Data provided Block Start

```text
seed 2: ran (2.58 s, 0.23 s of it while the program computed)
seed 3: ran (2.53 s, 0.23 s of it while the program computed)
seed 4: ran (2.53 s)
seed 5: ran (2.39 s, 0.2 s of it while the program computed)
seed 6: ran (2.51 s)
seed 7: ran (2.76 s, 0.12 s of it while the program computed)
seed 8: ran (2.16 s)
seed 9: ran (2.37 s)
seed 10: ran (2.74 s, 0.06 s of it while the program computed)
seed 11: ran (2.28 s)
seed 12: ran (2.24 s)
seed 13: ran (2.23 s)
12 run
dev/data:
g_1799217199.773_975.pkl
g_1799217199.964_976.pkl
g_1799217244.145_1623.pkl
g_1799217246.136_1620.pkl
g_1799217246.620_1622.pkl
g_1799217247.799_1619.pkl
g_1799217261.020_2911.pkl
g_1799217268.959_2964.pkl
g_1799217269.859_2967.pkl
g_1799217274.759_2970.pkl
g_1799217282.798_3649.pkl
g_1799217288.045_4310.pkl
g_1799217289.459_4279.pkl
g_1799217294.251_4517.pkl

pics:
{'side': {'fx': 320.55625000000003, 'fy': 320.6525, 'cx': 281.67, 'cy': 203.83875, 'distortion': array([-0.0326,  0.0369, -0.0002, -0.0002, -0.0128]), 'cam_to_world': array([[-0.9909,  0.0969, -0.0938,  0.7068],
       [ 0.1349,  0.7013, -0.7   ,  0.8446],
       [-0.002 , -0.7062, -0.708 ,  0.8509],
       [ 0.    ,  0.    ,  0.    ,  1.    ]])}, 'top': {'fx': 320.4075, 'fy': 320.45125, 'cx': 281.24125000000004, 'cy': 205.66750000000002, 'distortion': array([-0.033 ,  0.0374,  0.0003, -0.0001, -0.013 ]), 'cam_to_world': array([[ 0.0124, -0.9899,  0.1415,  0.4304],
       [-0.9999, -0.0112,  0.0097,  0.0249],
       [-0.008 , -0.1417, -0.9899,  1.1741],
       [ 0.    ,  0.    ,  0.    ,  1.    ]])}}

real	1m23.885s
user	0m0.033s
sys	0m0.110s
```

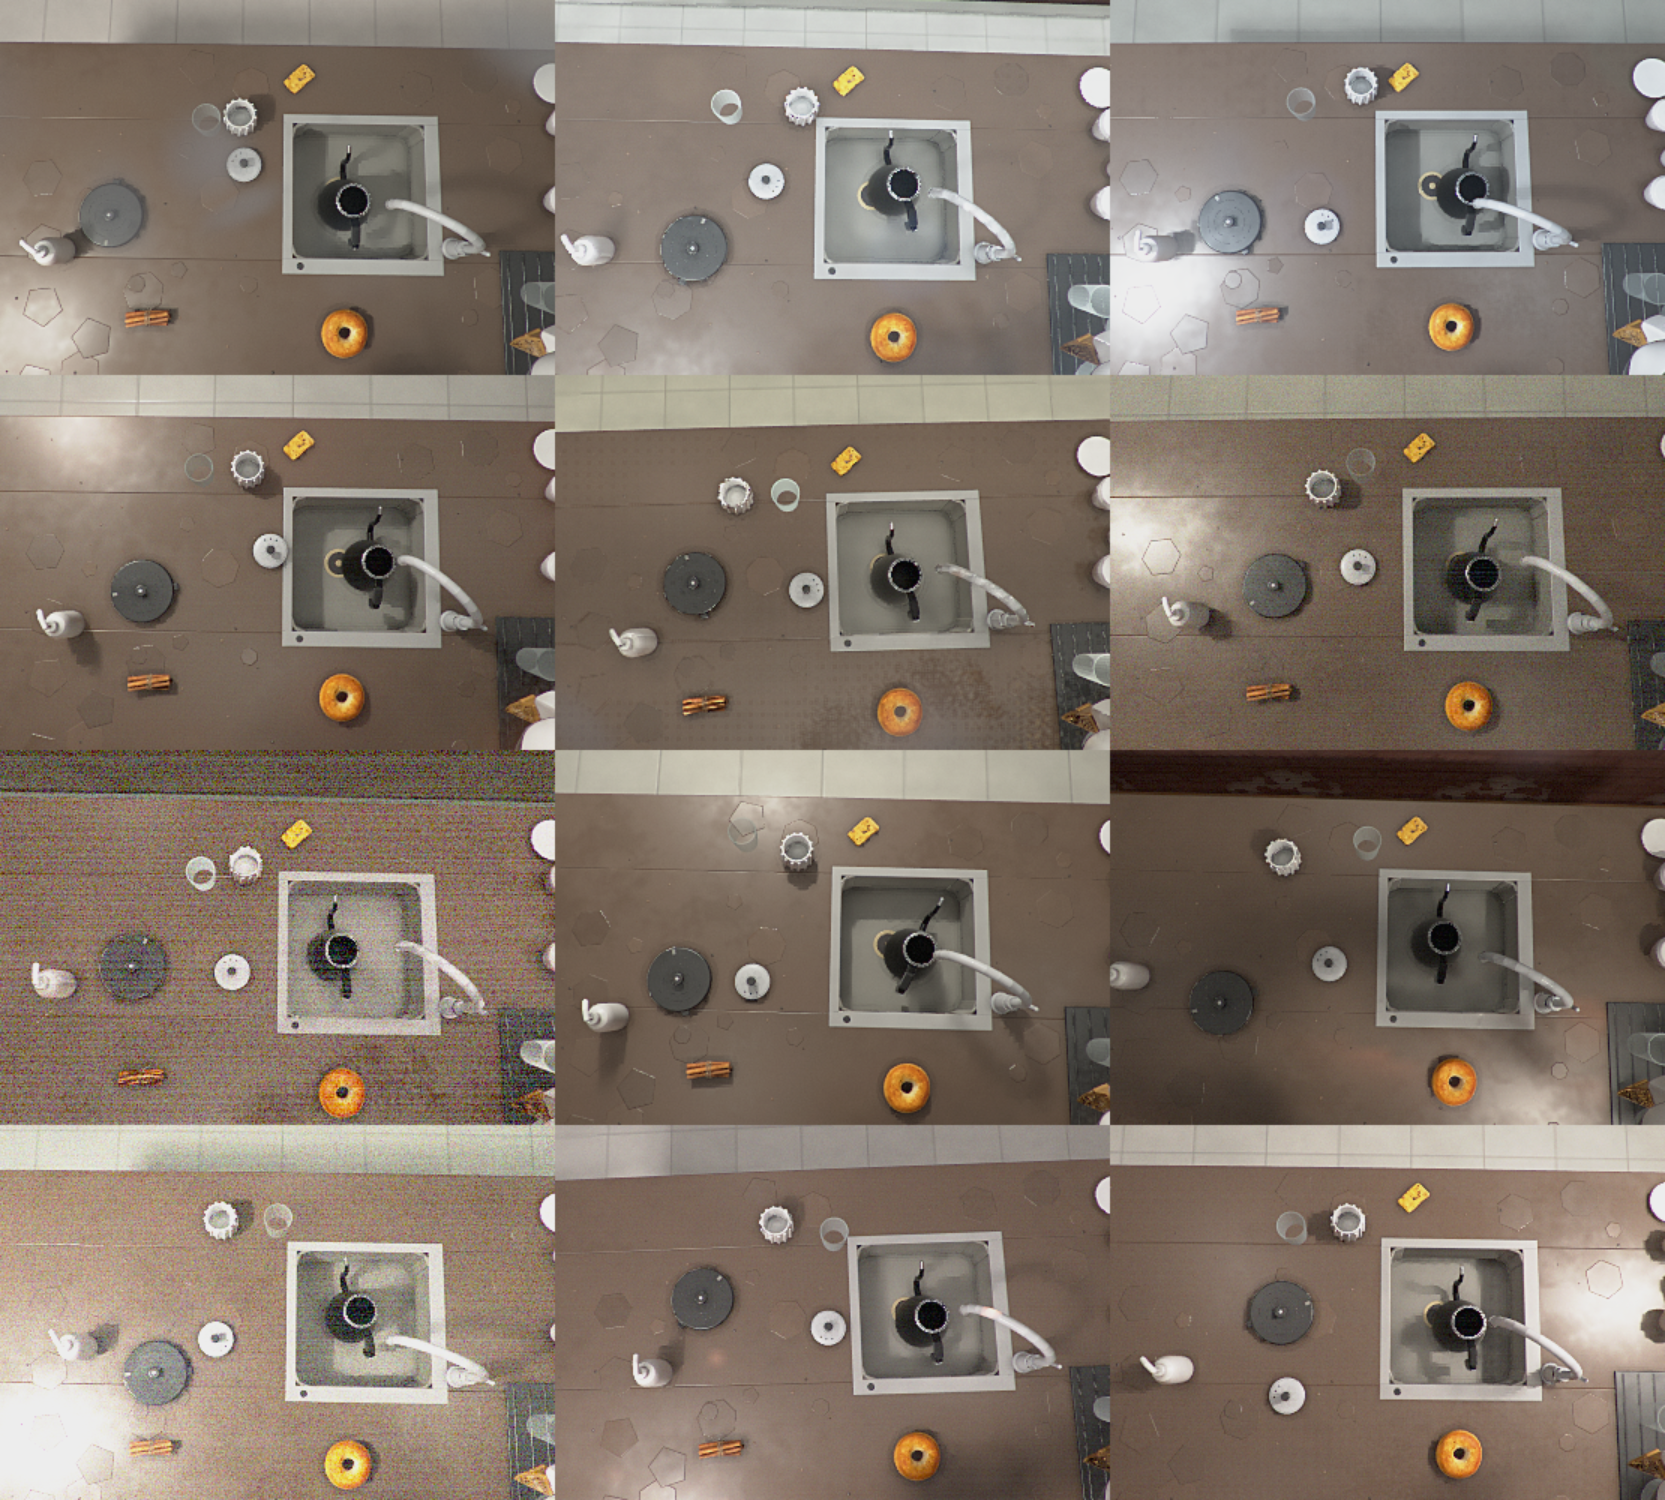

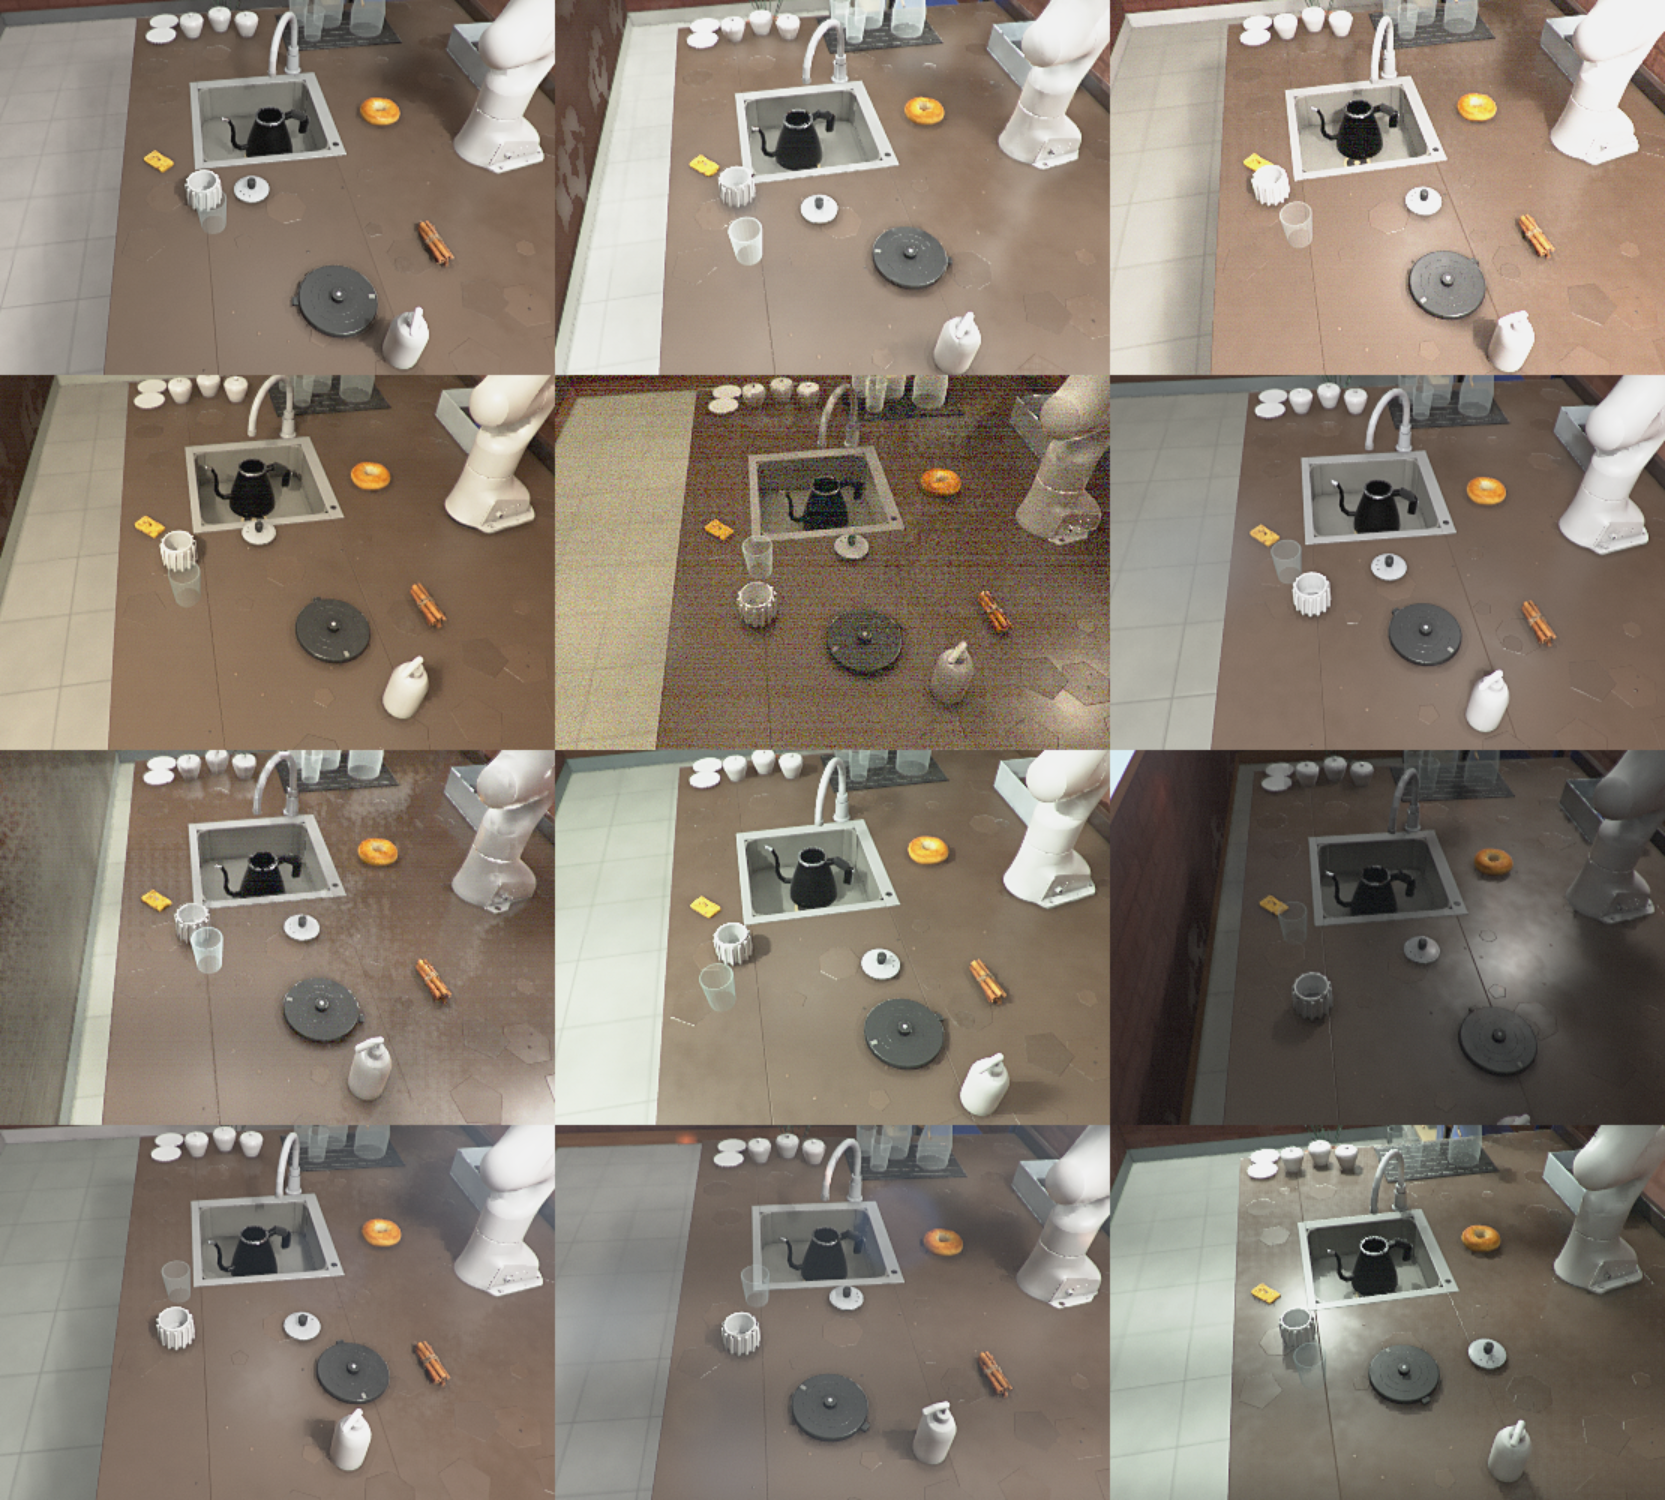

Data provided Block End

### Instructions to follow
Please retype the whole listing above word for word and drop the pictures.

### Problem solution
```text
seed 2: ran (2.58 s, 0.23 s of it while the program computed)
seed 3: ran (2.53 s, 0.23 s of it while the program computed)
seed 4: ran (2.53 s)
seed 5: ran (2.39 s, 0.2 s of it while the program computed)
seed 6: ran (2.51 s)
seed 7: ran (2.76 s, 0.12 s of it while the program computed)
seed 8: ran (2.16 s)
seed 9: ran (2.37 s)
seed 10: ran (2.74 s, 0.06 s of it while the program computed)
seed 11: ran (2.28 s)
seed 12: ran (2.24 s)
seed 13: ran (2.23 s)
12 run
dev/data:
g_1799217199.773_975.pkl
g_1799217199.964_976.pkl
g_1799217244.145_1623.pkl
g_1799217246.136_1620.pkl
g_1799217246.620_1622.pkl
g_1799217247.799_1619.pkl
g_1799217261.020_2911.pkl
g_1799217268.959_2964.pkl
g_1799217269.859_2967.pkl
g_1799217274.759_2970.pkl
g_1799217282.798_3649.pkl
g_1799217288.045_4310.pkl
g_1799217289.459_4279.pkl
g_1799217294.251_4517.pkl

pics:
{'side': {'fx': 320.55625000000003, 'fy': 320.6525, 'cx': 281.67, 'cy': 203.83875, 'distortion': array([-0.0326,  0.0369, -0.0002, -0.0002, -0.0128]), 'cam_to_world': array([[-0.9909,  0.0969, -0.0938,  0.7068],
       [ 0.1349,  0.7013, -0.7   ,  0.8446],
       [-0.002 , -0.7062, -0.708 ,  0.8509],
       [ 0.    ,  0.    ,  0.    ,  1.    ]])}, 'top': {'fx': 320.4075, 'fy': 320.45125, 'cx': 281.24125000000004, 'cy': 205.66750000000002, 'distortion': array([-0.033 ,  0.0374,  0.0003, -0.0001, -0.013 ]), 'cam_to_world': array([[ 0.0124, -0.9899,  0.1415,  0.4304],
       [-0.9999, -0.0112,  0.0097,  0.0249],
       [-0.008 , -0.1417, -0.9899,  1.1741],
       [ 0.    ,  0.    ,  0.    ,  1.    ]])}}

real	1m23.885s
user	0m0.033s
sys	0m0.110s
```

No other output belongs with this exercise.